Assim que se desobriga de ficar na capital — geralmente, às sextas-feiras —, o estudante arruma a mala — leva as roupas sujas para a mãe lavar —, paga os R$ 18 da passagem de ônibus e percorre 84 quilômetros, a maior parte deles nas BRs 381 e 262. Pode ser que aceite caronas oferecidas em grupos no Facebook, que são mais baratas (R$ 15) e chegam mais rapidamente ao destino. “Mas nem sempre há gente saindo em bom horário. E tenho preguiça de depender da boa vontade do cara de não se atrasar”, constata.
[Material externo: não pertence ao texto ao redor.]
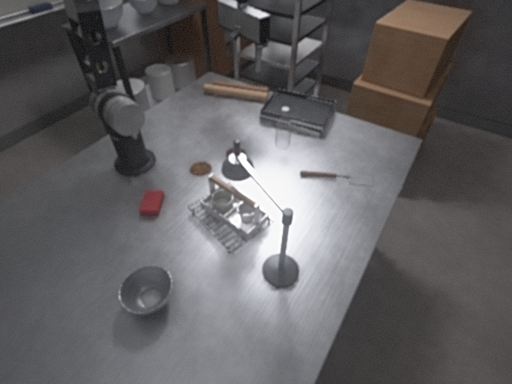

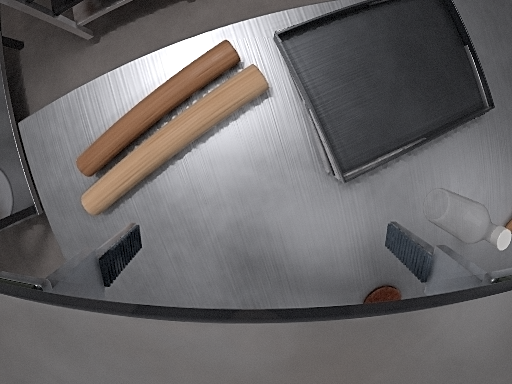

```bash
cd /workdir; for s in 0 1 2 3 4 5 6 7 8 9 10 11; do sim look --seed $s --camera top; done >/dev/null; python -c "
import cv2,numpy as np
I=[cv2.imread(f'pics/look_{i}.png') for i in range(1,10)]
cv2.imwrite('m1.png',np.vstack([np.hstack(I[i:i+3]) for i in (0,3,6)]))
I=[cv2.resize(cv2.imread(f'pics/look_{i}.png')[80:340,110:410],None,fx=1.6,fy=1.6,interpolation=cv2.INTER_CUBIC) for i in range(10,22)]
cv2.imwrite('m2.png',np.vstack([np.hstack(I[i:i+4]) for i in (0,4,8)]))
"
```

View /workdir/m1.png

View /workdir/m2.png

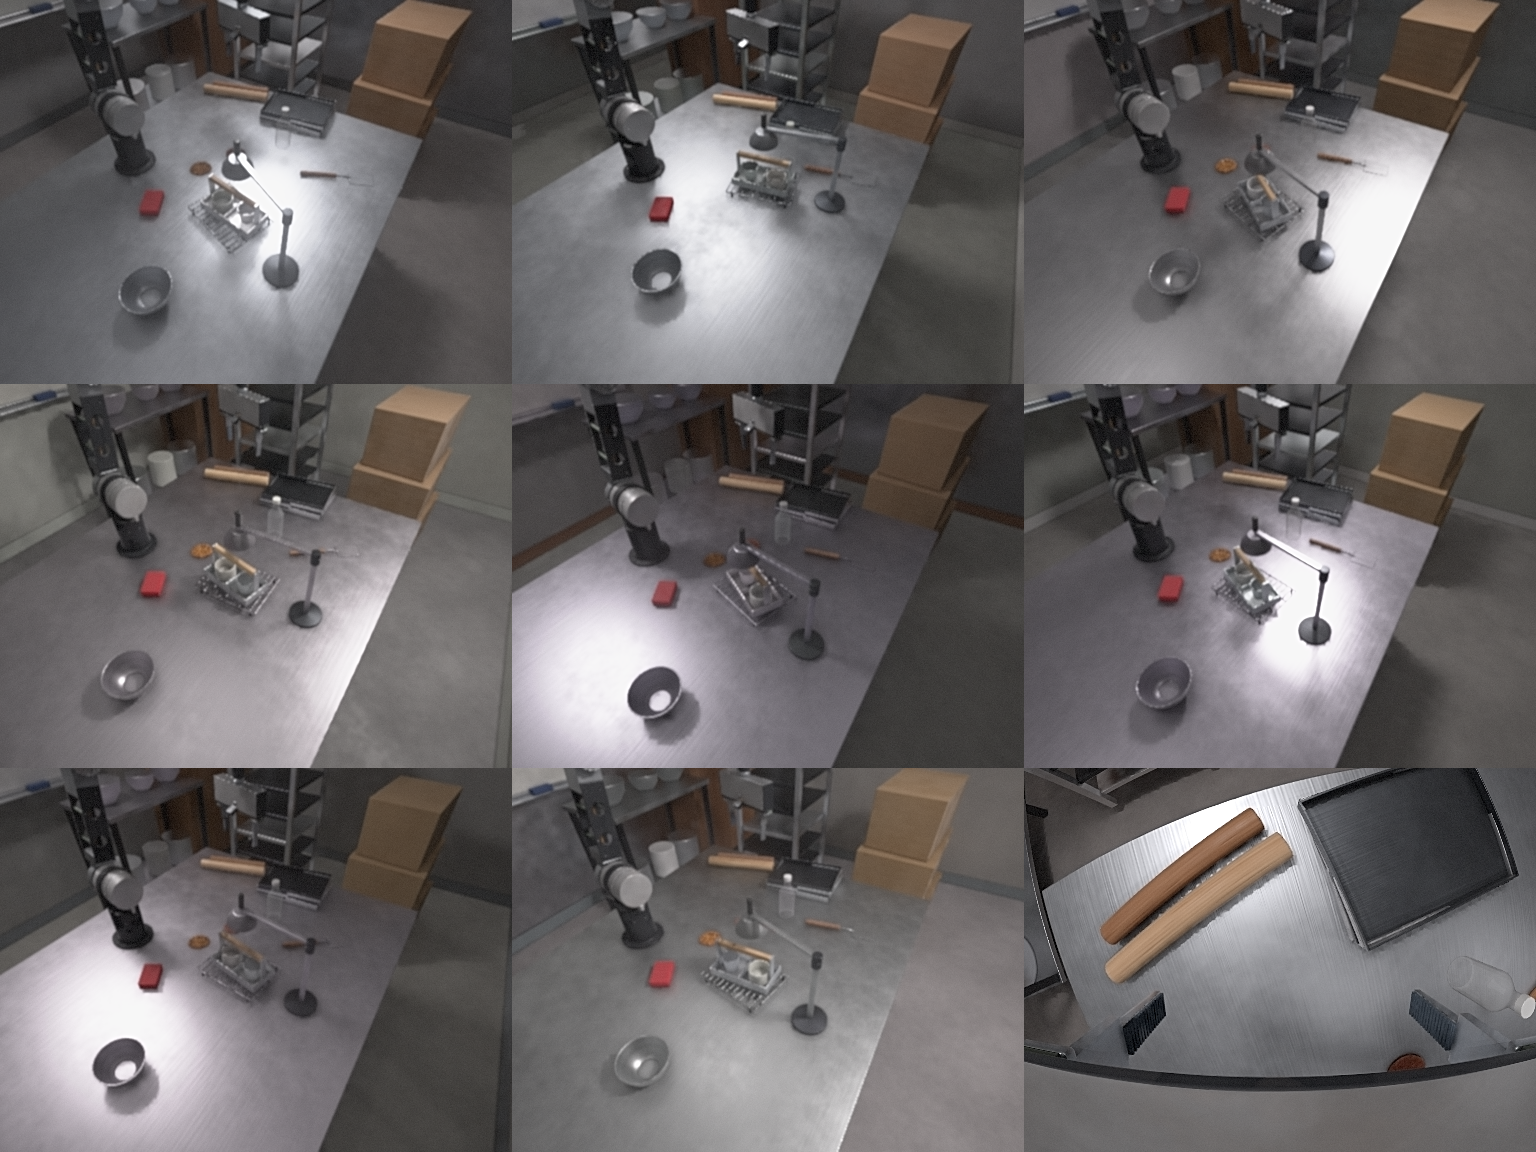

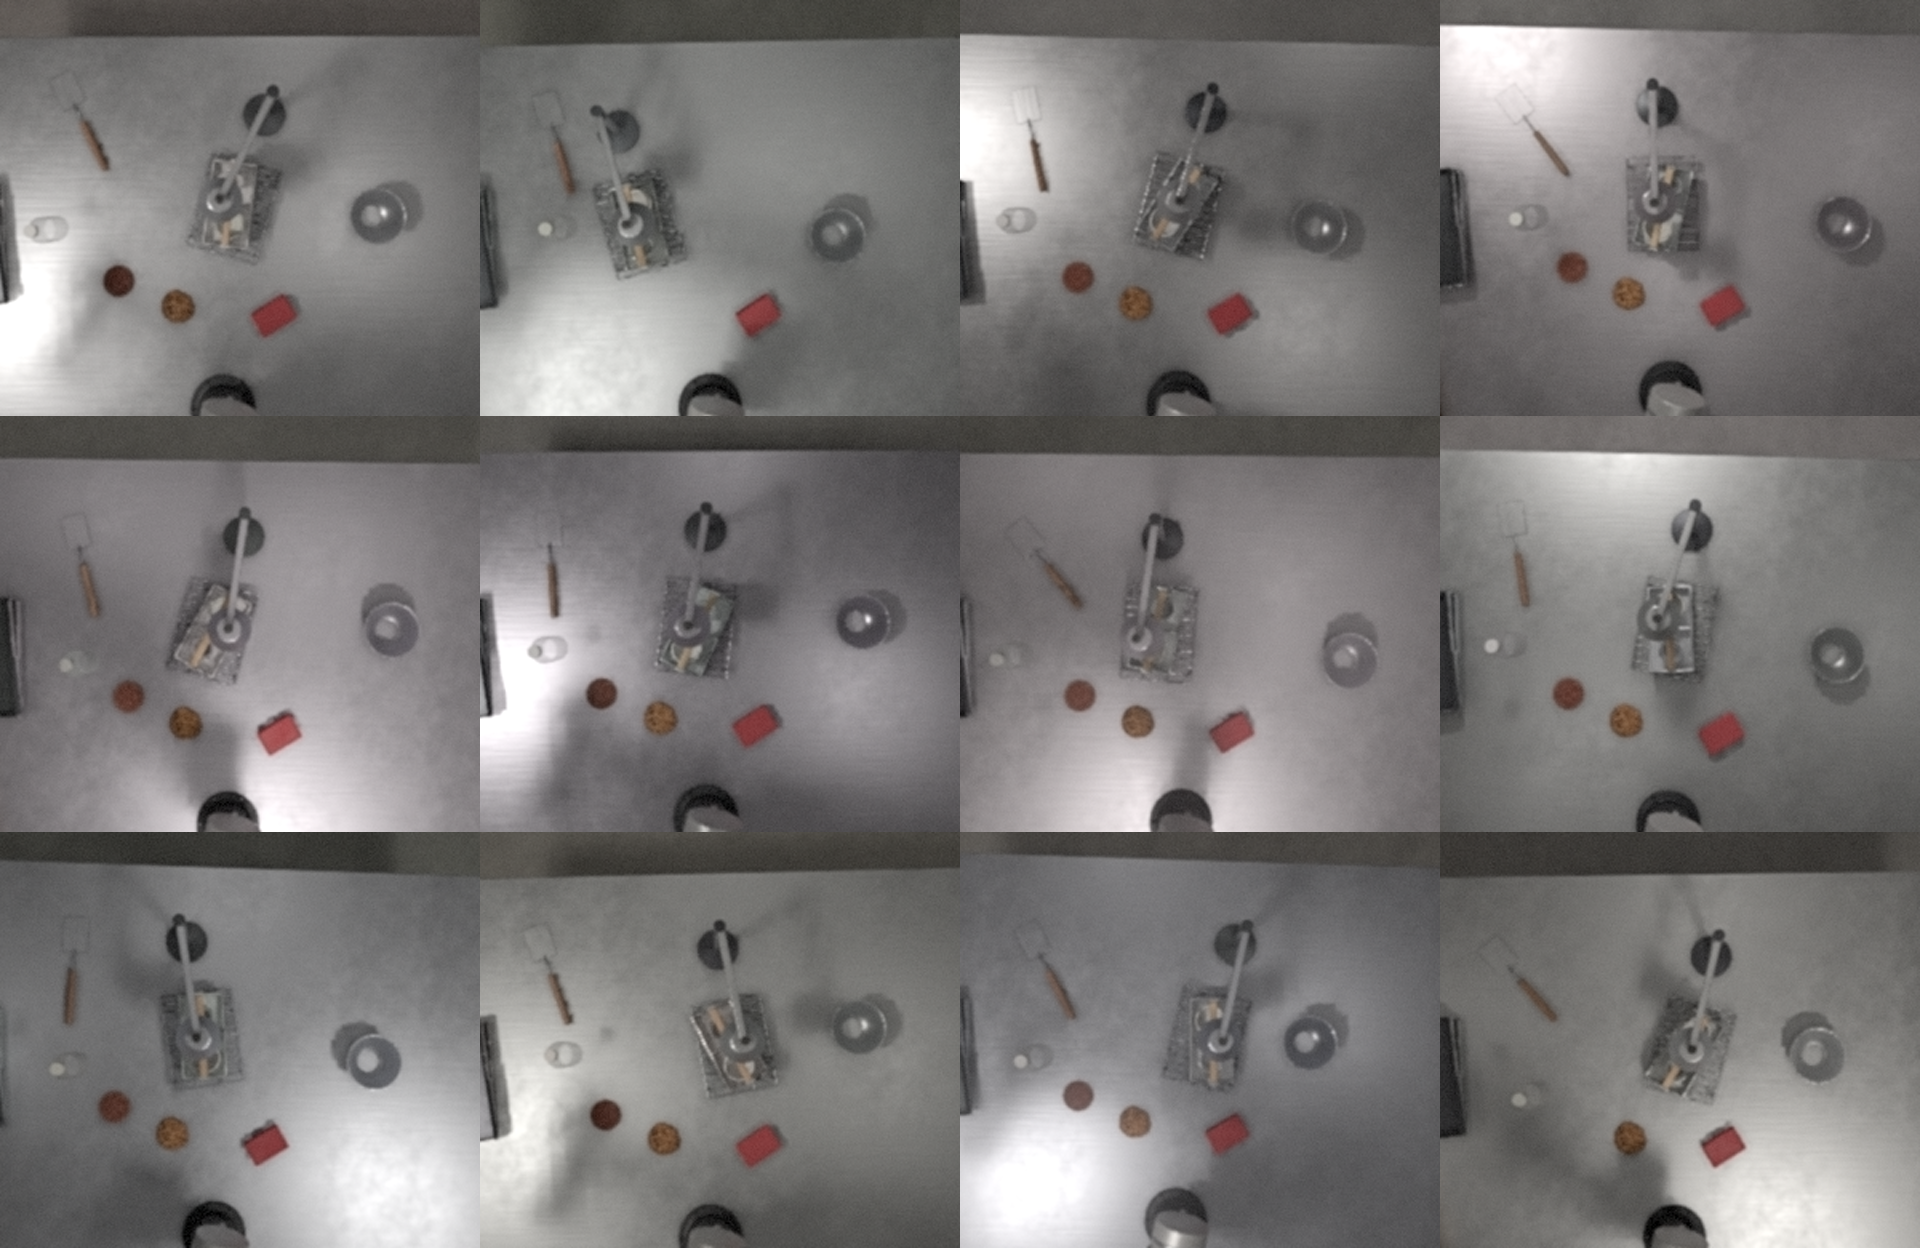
O trajeto demora cerca de uma hora e 15 minutos. Douglas nunca foi assaltado no ônibus nem se envolveu em acidente. Mesmo assim, não escapa a outros típicos infortúnios. “Não é fácil, não. Tem muito ônibus desconfortável, alguns param em qualquer lugar para apanhar passageiro e a viagem acaba se alongando demais”, conta. “E tem muito passageiro chato. Nisso, o ônibus de Viçosa é campeão”.

Imprevistos

Pelo menos uma vez ao mês, Douglas vai a Viçosa, a 227 quilômetros da capital, na Zona da Mata. “Procuro ir quando ela não pode vir a BH”, diz. “Ela” é Bruna, sua namorada. Para encontrá-la, ele paga R$ 55 pela passagem e balança por mais de cinco horas em estradas arriscadas — uma delas a BR-040, na qual 54 pessoas morreram e 260 ficaram gravemente feridas entre janeiro e junho deste ano. Vez por outra, Douglas vê acidente pela janela. “Tem muita curva, muito caminhão. É comum barranco desabar, às vezes toma parte da pista”, descreve. Esses e outros imprevistos atrasam a chegada ao destino. “Teve um dia em que gastei cinco horas e 50 minutos até aqui (BH). O ônibus quebrou e ficou parado um tempão”, recorda.

E os companheiros de viagem? “No (ônibus) de Viçosa, sempre tem criança chorando alto, gente que atende o celular gritando, que ouve música sem fone (de ouvido). Isso é de dia, de noite, de madrugada”, lamenta. Para passar o tempo, Douglas gosta de ler. “Isso quando o ônibus deixa. Às vezes, balança tanto que não dá. Fico vendo a paisagem. Não sou muito de puxar conversa. Raramente consigo dormir. É cansativo demais, mas eu vou perdido no meio de pensamentos”.

Se o estudante pudesse, usaria o teletransporte para ir de uma cidade a outra. “Não aguento viajar mais, não. Só fico na estrada, de um lado para o outro”. Apesar da queixa, Douglas diz que aprende algo nessa rotina ambulante. “O bom é que você vê todo tipo de coisa, de gente. Você vê o comportamento das pessoas no ônibus, na rodoviária. Há muitos tipos peculiares, que você não está habituado a ver. Você ganha uma experiência de vida”.